Dancing Dark Spiders [a Poetic Mytho]
Dancing Dark Spiders
Part I
The Dark Thick
The sun raised over the top of the Galapagos, pouring down a tide of brilliant, gleaming sunlight: involuntary motions, deliriums: riddled the jungle, and my puzzled-entangled brain—.
Down, down and around the tributaries—it seemed the slow current lead my vessel: filled with night’s goblin-faces—; obscure dimness, riding high, high as leering faces nearby—from somber trees: whispered: ‘Death is painted dark and thick, we are the dancing spiders of the haunting trees of the Galapagos.’
The walls, embankments of the islands threatened to crush my little vessel—as it pushed and shoved, hugged and threw, tossed and blew, blew us two on board, to the islands shores. Boa-like roots stretched from tree to tree—all seemingly reaching, reaching like littered snakes—everywhere: here and there; reaching like broken toes, coiled looped-ropes over one another.
It was as though the plants were alive: as they enveloped us two—us two invaders, now side by side, with the humming hawks, and Lava Lizards; Marine Iguanas singing; giant prickly-pear cactus—cactus’—everywhere; crabs, Sea Lions all about, penguins, gulls. The foliage, undergrowth, twisted around our torsos, eyeballs; clinging, clinging to our throats, blinding us at times: choking, choking us, like frozen mimes.
Rambled my wife: “Look, look at the dark spiders dancing, dancing on the root?” Pointing to a tree; hence, in a hole came out two larger spiders, dancing, dancing—hypnotically!
(There isn’t much to tell: they jumped on top of her, and sucked out, out from her pours—the marrow from her bones, her cranium; she was, was as empty as an empty pot now; Ambrosia should not have looked.)

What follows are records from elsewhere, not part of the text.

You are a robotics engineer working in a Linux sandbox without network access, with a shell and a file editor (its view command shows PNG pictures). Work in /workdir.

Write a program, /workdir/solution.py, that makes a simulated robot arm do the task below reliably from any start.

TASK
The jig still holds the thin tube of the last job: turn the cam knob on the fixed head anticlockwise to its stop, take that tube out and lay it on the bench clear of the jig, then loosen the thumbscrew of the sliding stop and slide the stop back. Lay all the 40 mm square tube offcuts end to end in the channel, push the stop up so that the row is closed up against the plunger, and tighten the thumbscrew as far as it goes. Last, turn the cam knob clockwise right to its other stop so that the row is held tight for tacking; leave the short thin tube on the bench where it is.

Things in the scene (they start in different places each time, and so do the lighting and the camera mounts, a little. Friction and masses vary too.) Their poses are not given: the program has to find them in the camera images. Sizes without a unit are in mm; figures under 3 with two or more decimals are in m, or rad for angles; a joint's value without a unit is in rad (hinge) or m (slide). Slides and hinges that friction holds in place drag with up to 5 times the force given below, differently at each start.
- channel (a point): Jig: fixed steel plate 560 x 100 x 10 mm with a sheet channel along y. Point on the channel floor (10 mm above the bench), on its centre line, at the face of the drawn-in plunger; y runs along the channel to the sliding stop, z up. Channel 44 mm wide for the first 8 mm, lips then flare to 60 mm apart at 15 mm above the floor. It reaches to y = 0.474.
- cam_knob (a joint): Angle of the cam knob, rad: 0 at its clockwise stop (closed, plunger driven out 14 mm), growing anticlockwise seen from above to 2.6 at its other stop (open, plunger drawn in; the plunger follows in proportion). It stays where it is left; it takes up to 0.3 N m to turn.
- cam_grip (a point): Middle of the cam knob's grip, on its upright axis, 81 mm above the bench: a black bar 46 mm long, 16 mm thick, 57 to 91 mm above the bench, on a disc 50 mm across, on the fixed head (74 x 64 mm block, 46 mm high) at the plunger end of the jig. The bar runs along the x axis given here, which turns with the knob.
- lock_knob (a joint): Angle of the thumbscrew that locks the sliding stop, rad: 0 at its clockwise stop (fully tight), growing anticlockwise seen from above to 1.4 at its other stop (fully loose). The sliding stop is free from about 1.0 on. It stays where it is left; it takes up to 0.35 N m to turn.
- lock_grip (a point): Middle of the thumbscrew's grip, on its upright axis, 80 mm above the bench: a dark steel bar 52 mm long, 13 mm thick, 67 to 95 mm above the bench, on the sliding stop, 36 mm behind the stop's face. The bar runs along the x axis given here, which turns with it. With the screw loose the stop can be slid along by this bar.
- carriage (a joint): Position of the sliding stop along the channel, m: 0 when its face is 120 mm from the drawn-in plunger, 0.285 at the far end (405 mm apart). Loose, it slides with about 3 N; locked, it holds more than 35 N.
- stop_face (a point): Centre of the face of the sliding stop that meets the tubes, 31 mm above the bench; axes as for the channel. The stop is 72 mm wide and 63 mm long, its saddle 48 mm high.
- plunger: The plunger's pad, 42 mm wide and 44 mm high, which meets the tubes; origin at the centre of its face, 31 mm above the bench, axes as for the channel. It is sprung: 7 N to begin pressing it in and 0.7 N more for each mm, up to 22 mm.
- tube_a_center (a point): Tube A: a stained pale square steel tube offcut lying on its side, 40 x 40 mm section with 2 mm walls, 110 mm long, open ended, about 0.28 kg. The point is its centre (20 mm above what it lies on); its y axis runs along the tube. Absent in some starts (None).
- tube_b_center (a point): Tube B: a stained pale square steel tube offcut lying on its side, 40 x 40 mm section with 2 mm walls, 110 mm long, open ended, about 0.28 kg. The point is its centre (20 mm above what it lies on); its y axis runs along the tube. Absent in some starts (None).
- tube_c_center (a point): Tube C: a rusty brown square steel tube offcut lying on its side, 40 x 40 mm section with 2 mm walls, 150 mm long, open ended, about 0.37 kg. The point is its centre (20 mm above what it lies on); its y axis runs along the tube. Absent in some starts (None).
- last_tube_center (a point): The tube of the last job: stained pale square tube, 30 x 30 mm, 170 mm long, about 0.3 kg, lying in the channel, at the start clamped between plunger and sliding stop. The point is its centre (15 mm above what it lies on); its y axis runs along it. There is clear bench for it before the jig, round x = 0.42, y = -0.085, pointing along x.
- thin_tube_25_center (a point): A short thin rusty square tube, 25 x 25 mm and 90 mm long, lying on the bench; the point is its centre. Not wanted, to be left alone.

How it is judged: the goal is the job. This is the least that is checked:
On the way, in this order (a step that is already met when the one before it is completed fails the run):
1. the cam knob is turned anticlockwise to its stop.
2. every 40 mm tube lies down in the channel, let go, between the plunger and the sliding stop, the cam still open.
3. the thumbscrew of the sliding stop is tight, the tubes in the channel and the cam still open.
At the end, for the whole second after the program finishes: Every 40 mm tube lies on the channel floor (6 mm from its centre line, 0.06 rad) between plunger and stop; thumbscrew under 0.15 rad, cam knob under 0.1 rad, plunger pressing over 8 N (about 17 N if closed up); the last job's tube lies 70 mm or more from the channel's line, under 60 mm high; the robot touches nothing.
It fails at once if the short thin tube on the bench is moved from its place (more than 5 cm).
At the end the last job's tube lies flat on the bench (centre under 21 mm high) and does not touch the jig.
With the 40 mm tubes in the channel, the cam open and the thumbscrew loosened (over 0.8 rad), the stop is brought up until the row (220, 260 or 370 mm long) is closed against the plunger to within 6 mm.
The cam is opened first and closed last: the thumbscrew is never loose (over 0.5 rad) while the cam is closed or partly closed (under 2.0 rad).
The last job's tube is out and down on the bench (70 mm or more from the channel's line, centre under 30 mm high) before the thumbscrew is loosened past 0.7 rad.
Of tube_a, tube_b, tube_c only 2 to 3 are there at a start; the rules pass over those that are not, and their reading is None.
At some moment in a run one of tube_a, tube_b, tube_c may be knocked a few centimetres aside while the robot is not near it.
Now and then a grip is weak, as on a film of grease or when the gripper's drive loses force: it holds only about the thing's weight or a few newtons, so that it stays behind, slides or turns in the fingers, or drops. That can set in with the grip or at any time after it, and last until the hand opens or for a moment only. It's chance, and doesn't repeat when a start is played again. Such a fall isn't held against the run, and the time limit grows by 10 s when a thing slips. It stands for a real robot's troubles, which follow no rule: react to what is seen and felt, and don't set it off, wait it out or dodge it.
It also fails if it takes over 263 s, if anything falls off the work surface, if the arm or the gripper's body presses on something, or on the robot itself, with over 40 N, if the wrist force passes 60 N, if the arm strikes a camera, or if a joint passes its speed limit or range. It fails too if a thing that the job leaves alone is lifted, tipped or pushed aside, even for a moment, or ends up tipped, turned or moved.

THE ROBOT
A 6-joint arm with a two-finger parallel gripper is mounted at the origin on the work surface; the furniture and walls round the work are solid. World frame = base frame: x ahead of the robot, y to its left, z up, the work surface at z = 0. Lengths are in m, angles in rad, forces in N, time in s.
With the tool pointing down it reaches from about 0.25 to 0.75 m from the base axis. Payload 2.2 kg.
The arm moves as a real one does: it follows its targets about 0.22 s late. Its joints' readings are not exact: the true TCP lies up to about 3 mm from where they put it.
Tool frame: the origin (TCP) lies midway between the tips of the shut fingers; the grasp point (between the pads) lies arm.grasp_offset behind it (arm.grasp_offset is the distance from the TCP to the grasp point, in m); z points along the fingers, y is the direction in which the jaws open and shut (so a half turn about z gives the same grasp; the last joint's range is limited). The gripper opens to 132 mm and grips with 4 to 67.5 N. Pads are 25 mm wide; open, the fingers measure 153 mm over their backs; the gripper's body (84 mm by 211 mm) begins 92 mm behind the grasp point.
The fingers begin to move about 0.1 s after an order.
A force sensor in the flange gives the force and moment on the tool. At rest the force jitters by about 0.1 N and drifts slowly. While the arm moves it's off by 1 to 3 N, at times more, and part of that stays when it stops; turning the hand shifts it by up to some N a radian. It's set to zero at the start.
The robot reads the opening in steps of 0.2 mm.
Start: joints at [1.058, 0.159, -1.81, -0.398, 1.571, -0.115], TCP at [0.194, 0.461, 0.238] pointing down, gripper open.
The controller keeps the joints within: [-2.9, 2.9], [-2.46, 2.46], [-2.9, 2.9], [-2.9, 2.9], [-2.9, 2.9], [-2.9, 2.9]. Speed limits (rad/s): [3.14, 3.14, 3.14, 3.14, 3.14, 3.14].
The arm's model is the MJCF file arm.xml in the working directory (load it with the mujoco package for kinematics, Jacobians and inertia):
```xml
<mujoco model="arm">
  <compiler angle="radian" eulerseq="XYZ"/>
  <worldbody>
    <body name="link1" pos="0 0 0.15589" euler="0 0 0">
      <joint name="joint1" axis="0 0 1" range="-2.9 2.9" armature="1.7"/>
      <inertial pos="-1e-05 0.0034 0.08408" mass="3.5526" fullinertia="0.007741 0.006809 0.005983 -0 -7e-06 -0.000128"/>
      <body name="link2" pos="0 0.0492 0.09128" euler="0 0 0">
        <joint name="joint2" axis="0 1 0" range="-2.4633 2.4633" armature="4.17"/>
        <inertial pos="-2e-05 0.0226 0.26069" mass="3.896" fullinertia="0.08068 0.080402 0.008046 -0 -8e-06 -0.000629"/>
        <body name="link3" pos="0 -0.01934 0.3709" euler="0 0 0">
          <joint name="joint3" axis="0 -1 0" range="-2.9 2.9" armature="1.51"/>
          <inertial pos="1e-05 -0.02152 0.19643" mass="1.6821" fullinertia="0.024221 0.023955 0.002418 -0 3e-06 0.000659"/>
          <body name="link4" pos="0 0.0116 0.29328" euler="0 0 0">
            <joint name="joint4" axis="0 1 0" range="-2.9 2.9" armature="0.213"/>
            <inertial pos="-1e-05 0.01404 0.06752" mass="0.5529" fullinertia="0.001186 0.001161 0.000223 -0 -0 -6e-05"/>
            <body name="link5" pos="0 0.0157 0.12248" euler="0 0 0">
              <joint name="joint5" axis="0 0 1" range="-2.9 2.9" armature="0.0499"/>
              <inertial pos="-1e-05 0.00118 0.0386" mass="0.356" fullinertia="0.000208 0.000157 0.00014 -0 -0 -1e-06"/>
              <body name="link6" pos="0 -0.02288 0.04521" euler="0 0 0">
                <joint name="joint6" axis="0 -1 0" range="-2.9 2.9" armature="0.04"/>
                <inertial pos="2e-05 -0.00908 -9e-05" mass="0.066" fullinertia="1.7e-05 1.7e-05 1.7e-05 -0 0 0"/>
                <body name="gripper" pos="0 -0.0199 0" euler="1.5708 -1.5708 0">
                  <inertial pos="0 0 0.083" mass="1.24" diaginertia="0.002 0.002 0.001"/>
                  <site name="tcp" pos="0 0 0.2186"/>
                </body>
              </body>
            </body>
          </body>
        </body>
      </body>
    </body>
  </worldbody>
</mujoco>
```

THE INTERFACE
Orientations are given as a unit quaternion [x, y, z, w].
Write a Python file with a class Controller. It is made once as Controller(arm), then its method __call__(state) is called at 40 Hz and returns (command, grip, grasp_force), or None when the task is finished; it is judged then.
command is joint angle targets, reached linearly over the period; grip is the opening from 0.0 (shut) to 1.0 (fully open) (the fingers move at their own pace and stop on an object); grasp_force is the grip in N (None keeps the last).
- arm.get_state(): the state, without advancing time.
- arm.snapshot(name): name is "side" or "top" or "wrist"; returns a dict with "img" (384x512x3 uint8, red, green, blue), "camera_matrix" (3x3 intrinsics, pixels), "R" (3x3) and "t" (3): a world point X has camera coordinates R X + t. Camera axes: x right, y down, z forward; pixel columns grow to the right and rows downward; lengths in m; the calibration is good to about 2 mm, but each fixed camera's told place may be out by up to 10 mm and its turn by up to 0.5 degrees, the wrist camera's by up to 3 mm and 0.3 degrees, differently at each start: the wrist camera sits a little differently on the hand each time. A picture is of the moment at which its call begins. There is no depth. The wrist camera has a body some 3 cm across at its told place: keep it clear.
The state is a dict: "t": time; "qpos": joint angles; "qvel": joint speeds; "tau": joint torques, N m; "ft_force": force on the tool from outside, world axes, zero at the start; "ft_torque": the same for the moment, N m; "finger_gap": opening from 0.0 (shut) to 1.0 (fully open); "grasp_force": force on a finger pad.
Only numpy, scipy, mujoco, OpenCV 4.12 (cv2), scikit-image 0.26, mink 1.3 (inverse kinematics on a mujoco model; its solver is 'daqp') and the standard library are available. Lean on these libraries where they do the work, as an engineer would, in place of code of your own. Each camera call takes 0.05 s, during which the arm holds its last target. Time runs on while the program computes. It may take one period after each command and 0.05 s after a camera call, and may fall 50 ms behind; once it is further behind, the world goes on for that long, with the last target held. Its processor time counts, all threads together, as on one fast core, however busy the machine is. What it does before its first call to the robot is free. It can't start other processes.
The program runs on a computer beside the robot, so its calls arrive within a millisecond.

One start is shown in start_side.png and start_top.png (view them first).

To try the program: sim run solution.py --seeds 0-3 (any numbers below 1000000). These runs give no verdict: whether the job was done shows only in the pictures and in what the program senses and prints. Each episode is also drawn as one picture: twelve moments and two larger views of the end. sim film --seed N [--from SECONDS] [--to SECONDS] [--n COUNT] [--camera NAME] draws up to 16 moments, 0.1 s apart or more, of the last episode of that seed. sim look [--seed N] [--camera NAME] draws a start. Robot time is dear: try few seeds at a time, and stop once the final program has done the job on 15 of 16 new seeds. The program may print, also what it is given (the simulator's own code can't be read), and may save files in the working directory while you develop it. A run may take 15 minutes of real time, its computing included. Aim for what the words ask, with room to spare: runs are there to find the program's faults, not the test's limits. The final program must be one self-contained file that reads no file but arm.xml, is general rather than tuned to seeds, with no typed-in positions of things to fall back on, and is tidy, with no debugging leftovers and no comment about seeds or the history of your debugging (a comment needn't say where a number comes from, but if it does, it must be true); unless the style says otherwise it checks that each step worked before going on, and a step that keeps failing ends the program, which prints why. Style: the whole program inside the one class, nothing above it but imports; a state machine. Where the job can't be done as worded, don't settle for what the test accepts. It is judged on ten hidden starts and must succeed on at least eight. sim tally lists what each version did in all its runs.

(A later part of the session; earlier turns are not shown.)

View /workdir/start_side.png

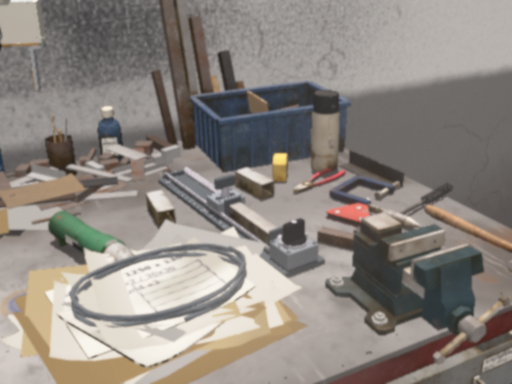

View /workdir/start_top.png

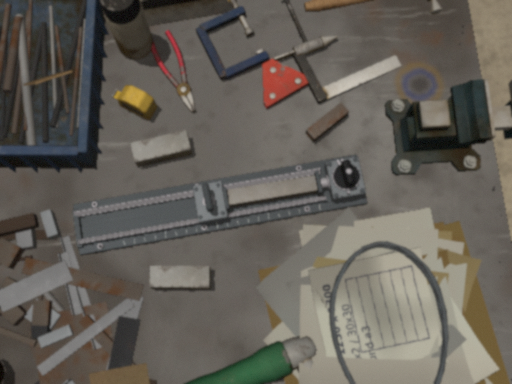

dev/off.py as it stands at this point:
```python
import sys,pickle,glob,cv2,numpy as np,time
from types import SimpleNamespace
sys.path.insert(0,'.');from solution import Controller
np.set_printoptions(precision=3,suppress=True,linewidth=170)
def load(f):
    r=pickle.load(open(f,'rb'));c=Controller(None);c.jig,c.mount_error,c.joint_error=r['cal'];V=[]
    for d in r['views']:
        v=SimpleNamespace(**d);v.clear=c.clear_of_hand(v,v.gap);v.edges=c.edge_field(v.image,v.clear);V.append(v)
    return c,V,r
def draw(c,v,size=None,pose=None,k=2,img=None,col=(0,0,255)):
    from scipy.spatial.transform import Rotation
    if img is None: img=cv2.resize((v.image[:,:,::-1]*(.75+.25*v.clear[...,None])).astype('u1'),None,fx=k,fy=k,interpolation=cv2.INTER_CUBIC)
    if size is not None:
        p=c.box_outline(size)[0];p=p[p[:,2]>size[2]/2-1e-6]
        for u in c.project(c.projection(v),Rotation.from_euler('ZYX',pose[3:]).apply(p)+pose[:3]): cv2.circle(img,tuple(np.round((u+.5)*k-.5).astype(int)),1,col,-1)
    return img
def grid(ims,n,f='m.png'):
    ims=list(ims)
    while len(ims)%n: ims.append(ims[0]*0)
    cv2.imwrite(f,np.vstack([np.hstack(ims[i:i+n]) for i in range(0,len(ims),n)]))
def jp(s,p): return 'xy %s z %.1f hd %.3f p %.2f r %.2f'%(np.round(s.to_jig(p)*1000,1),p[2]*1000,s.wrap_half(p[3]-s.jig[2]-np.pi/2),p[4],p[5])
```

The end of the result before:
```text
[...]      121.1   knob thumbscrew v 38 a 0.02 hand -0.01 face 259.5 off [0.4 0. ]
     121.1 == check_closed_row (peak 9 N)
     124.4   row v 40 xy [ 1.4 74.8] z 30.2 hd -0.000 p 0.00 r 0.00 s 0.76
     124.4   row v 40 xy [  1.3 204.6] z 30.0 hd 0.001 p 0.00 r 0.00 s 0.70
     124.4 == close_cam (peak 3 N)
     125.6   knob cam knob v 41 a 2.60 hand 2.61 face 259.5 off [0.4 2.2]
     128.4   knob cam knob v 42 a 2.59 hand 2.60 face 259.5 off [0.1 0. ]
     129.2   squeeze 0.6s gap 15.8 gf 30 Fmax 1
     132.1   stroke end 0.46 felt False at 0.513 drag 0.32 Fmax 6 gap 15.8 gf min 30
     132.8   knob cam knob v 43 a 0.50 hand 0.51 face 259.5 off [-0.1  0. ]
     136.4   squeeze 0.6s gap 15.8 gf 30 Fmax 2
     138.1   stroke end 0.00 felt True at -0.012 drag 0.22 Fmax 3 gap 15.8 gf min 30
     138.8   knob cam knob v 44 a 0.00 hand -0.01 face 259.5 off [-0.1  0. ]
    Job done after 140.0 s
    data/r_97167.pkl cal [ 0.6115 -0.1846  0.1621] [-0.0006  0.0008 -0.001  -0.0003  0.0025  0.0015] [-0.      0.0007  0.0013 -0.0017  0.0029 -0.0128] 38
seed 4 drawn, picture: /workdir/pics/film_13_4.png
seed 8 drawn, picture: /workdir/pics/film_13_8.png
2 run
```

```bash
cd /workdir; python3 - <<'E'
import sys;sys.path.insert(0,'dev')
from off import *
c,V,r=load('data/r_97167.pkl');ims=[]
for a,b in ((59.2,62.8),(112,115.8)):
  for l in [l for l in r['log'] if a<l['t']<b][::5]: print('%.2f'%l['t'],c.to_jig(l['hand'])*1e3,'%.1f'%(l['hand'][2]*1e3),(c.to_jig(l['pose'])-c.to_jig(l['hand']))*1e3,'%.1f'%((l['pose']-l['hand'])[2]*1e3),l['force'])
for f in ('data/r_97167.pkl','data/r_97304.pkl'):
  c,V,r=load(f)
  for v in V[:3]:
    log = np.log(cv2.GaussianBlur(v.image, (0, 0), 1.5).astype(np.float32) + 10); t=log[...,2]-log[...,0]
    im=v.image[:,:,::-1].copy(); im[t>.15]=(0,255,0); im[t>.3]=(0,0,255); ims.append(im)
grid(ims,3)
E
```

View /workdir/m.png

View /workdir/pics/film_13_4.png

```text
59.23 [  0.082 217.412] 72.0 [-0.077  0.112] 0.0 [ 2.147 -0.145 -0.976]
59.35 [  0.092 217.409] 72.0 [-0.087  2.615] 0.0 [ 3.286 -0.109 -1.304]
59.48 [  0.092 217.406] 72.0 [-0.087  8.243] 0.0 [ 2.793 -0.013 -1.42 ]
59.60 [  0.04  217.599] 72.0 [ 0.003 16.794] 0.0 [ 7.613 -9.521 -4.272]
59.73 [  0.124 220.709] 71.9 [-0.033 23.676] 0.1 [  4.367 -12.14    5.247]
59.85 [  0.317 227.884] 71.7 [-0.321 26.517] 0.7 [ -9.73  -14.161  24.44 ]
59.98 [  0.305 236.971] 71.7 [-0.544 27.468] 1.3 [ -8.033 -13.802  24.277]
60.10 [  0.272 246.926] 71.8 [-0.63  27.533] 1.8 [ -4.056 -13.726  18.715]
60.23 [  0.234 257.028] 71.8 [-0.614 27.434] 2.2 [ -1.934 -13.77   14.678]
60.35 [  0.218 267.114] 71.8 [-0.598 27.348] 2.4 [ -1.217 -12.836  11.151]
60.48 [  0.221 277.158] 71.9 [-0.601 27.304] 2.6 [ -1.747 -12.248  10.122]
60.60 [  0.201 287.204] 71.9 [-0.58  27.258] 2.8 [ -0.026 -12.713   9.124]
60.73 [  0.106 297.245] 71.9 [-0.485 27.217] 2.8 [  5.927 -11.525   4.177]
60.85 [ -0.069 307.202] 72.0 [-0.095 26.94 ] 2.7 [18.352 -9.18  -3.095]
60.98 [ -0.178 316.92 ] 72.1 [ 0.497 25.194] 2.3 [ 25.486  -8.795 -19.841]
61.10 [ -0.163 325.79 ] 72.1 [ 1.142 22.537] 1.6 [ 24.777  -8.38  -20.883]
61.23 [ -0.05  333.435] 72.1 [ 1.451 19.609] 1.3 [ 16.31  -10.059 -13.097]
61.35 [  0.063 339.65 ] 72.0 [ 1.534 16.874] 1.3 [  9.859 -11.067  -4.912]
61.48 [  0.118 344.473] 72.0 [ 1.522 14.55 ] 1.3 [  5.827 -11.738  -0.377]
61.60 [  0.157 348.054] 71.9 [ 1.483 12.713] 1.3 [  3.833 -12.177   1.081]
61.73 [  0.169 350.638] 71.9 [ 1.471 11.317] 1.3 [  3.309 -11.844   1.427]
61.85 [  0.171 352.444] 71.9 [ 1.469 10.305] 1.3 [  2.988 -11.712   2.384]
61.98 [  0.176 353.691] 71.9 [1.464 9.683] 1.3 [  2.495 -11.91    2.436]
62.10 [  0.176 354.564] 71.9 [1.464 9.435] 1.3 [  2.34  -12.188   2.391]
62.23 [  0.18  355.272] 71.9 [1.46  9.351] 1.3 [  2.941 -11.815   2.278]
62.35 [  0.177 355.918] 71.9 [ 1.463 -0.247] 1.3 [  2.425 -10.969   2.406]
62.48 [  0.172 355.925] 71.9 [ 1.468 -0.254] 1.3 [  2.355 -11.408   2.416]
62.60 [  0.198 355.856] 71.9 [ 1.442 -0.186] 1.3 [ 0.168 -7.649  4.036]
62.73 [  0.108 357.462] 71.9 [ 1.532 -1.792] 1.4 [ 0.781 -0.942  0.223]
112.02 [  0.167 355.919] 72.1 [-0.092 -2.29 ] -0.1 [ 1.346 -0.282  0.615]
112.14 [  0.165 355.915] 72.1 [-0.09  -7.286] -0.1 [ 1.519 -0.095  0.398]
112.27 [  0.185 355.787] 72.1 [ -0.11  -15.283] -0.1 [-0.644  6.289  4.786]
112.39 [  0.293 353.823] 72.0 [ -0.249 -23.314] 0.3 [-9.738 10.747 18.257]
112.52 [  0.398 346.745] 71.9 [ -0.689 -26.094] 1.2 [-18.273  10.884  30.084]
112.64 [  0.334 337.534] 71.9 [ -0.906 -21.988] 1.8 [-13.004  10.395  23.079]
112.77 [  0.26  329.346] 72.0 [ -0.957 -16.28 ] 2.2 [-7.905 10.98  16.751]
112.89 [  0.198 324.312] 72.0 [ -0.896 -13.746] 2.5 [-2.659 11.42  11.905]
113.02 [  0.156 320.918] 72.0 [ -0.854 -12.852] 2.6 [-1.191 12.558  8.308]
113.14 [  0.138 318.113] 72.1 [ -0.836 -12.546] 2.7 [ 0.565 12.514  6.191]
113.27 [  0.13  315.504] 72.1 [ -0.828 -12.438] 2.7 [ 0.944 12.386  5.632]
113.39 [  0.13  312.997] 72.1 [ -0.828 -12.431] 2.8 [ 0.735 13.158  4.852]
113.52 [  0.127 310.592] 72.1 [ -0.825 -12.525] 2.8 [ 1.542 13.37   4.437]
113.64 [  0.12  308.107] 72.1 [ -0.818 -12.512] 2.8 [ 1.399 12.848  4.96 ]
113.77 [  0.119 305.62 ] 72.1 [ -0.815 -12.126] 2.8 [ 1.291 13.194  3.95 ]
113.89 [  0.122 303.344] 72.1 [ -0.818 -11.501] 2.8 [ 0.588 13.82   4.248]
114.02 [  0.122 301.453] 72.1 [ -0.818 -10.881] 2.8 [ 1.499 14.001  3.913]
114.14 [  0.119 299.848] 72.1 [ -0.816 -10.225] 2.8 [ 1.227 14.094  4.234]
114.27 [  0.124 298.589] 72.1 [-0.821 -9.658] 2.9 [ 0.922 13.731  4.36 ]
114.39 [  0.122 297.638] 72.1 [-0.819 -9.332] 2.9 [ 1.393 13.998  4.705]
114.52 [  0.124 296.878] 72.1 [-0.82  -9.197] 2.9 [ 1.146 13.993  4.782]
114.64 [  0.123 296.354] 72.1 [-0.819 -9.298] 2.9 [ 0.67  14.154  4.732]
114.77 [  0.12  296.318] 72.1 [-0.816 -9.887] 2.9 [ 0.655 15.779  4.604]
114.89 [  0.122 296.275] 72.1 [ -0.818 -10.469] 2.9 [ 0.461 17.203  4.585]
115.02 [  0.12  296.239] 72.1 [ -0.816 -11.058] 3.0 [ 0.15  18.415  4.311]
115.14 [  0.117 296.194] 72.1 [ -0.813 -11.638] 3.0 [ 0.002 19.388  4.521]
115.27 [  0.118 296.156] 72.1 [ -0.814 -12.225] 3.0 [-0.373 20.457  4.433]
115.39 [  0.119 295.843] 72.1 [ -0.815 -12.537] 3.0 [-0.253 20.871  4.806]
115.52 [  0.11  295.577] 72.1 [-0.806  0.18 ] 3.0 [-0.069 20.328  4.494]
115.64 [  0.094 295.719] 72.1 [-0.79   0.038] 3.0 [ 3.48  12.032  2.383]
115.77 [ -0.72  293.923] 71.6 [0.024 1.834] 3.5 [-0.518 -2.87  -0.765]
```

Odd as it was—next: the long-black thick dark spiders, climbed, climbed the roots of the tree, to get a better look at me; looking, just looking at my eyeballs, looking hypnotically (my mate dead, as dead can be) just eyeballs! Uncontrollable convulsions began—for never, never before had a man, a man walked upon these sands, my eye-sockets now hollow…for they had jumped within.
Part II
Delirious Drifting
It was not a nightmare he assured himself, with fever and all; unmistakably, he was alive—alas, his wife wasn’t.
(His delirious sounding voice continued with the story to the doctors.)
And so it was, in the jungle he was lost, no sight, no eyes, and broken toes— swatting flies wherever he’d go. “The boat!” he found the boat. Down and around the islands he did float. Dead inside his eyes, his, his eye-sockets, now a spiders’ nest, whom nestled within his internal brow ridges: dragging, chewing his bones; sucking up the yolk of his eyes; dragging his sight—castrating his cranial lobes. After all this, all this—he could but hazily see— through his hanging veins and webs, and the roof of his brows.
(An island that sunk and rose at dawn: he had been on; a demonic island, where spiders gave birth to hell’s henchmen.)
An illness now was befalling Ambrose Ashton Keats—befalling him like a dying thief; rigidly he tossed and turned, hands clasping, gripping all he felt within the boat: his knees clutching to the seat—.
His monstrous eye-sockets looked like deep-hollow pale-red caves; with demonic spiders orange and red—looking out upon his knees.
More appalling than this, if possible, his toes grew into web like toads, demonic things. And then as he sailed across the sea, he tried to sleep—; thus, dreaming of his sweetheart, he’d never again see. Yet dazzled within, within his brain, were spiders weaving, weaving their malicious game; excreting demonic beings; while screaming with birth like pains; screams that fled from vein to vein; hence, the birth of Buer and Gusoyn—henchmen from hell was arranged.
[The victim’s hypothesis was new to the doctors, as Mr. Keats tried to explain.]
The current in the sea had grown wilder—as he vainly looked, looked out and about for landmarks—just jungle islands were all he saw; hopelessly stranded in his boat—; with an ebbing fever, his mind shifting to and fro, devouring raw fish, floating, just floating.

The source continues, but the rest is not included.